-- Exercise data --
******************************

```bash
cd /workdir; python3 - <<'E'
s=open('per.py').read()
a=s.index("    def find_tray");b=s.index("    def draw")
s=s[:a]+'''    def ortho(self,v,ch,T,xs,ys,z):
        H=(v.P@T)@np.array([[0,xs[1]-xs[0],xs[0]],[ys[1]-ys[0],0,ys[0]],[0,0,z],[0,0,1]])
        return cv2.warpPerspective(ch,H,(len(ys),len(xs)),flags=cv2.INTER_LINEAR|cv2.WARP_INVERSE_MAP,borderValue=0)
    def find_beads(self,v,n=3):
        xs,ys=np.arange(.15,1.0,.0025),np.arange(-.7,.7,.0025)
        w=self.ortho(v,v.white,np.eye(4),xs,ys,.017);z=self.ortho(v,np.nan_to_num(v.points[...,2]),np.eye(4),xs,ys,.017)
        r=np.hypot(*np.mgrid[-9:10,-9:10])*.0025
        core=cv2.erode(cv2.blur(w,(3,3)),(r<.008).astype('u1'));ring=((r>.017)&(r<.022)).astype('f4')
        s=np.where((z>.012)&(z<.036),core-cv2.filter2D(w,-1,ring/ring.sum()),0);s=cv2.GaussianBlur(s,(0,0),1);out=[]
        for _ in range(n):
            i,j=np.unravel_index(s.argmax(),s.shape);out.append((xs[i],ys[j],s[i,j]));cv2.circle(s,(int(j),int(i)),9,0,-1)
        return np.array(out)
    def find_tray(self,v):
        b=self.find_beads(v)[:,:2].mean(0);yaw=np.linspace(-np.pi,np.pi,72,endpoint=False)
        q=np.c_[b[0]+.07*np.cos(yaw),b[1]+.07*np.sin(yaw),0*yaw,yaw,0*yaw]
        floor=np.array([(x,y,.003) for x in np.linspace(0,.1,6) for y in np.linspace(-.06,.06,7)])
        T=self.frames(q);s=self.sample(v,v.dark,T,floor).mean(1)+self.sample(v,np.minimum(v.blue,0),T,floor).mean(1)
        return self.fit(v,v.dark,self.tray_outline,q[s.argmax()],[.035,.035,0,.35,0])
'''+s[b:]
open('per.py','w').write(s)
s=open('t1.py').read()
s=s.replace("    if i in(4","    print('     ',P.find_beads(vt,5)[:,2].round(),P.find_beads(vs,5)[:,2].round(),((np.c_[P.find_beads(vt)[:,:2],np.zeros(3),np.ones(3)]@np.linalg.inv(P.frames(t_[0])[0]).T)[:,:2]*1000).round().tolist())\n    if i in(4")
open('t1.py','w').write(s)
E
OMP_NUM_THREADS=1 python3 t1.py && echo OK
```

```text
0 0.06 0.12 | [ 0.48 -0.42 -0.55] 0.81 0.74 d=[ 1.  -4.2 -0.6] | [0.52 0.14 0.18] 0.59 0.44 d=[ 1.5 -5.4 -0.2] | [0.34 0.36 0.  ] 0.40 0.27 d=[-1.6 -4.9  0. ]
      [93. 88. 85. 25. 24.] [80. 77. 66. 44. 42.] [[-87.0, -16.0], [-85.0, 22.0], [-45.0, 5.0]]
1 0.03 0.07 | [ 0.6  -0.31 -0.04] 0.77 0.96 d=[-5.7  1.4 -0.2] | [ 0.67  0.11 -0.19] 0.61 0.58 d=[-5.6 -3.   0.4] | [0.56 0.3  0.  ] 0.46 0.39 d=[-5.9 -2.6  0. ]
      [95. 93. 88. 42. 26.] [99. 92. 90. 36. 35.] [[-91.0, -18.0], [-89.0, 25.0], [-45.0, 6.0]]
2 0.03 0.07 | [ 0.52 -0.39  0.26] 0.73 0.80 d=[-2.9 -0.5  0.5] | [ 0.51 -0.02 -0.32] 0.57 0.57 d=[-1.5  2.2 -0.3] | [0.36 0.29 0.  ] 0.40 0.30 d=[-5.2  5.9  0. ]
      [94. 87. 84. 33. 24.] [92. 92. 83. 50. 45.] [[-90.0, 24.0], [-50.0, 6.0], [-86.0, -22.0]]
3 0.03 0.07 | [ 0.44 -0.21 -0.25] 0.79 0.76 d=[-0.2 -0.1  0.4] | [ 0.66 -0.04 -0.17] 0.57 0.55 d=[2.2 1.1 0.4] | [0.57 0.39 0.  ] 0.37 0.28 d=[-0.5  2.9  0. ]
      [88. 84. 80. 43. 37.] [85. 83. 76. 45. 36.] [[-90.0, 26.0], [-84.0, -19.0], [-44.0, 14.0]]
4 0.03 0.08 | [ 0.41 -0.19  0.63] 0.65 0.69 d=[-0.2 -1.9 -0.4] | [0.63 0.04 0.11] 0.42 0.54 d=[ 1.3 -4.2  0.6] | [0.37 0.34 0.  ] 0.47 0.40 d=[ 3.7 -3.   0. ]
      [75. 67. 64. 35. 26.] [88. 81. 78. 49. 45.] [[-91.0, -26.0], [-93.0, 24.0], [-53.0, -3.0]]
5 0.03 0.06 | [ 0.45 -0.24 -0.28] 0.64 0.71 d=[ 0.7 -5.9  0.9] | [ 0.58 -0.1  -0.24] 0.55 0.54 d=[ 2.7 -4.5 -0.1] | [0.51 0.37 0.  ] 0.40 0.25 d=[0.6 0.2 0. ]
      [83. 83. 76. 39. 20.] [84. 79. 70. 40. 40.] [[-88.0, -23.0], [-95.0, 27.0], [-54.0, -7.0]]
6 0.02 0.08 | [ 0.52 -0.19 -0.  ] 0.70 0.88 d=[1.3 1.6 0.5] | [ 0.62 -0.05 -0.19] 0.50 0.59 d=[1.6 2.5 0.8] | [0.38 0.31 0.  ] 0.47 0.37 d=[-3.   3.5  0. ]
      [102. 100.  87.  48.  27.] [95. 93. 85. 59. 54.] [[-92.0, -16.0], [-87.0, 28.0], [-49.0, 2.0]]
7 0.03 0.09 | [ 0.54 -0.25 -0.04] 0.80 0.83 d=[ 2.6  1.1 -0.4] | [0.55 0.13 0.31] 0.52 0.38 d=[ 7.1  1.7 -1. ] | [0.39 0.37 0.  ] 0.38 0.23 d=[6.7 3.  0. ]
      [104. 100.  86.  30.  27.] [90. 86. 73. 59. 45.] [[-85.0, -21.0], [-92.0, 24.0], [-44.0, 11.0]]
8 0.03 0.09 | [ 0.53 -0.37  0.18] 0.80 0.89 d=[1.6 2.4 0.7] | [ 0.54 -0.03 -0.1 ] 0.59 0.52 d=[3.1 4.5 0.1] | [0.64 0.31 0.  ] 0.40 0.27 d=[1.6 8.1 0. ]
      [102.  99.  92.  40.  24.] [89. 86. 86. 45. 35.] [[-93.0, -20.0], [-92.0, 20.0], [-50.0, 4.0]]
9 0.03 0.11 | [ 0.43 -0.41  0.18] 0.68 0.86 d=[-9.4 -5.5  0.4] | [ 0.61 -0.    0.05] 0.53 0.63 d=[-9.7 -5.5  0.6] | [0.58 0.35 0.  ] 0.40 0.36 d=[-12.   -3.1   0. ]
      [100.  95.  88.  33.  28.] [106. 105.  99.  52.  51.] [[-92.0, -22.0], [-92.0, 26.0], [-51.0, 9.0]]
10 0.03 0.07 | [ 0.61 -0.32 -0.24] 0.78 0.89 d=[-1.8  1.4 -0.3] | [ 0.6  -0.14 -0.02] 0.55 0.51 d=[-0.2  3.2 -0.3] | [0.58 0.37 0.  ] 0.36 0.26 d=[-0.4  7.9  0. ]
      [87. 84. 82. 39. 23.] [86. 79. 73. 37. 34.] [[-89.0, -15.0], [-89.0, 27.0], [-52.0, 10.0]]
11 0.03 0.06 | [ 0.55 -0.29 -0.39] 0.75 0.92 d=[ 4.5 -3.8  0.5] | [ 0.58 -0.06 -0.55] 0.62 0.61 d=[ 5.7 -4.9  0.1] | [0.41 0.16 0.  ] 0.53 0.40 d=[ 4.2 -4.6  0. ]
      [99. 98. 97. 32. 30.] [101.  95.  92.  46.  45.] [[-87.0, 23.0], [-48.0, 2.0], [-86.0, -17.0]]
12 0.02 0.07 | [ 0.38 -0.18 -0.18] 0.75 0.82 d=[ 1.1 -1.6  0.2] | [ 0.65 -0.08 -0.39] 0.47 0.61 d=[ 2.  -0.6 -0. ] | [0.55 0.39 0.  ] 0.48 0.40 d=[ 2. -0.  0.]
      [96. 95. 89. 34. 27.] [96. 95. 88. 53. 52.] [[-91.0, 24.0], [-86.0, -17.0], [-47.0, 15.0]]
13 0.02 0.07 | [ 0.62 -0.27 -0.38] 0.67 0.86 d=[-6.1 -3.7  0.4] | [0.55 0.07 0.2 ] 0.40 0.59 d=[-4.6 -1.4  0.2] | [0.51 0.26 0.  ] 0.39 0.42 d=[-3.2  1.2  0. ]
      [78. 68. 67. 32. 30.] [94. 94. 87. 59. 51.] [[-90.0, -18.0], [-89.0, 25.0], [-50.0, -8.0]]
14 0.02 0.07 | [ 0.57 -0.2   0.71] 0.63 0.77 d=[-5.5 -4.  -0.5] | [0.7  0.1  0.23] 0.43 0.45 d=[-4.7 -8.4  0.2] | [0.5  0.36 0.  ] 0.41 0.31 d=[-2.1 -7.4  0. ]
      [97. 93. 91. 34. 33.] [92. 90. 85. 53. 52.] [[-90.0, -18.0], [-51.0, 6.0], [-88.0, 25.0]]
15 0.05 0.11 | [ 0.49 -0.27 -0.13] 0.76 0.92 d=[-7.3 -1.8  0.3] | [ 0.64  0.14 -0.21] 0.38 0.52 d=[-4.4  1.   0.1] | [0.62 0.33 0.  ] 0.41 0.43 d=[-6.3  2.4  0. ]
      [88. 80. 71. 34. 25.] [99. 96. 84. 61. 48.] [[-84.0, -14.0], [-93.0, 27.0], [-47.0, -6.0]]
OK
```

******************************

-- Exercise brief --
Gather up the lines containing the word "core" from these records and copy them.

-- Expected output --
        core=cv2.erode(cv2.blur(w,(3,3)),(r<.008).astype('u1'));ring=((r>.017)&(r<.022)).astype('f4')
        s=np.where((z>.012)&(z<.036),core-cv2.filter2D(w,-1,ring/ring.sum()),0);s=cv2.GaussianBlur(s,(0,0),1);out=[]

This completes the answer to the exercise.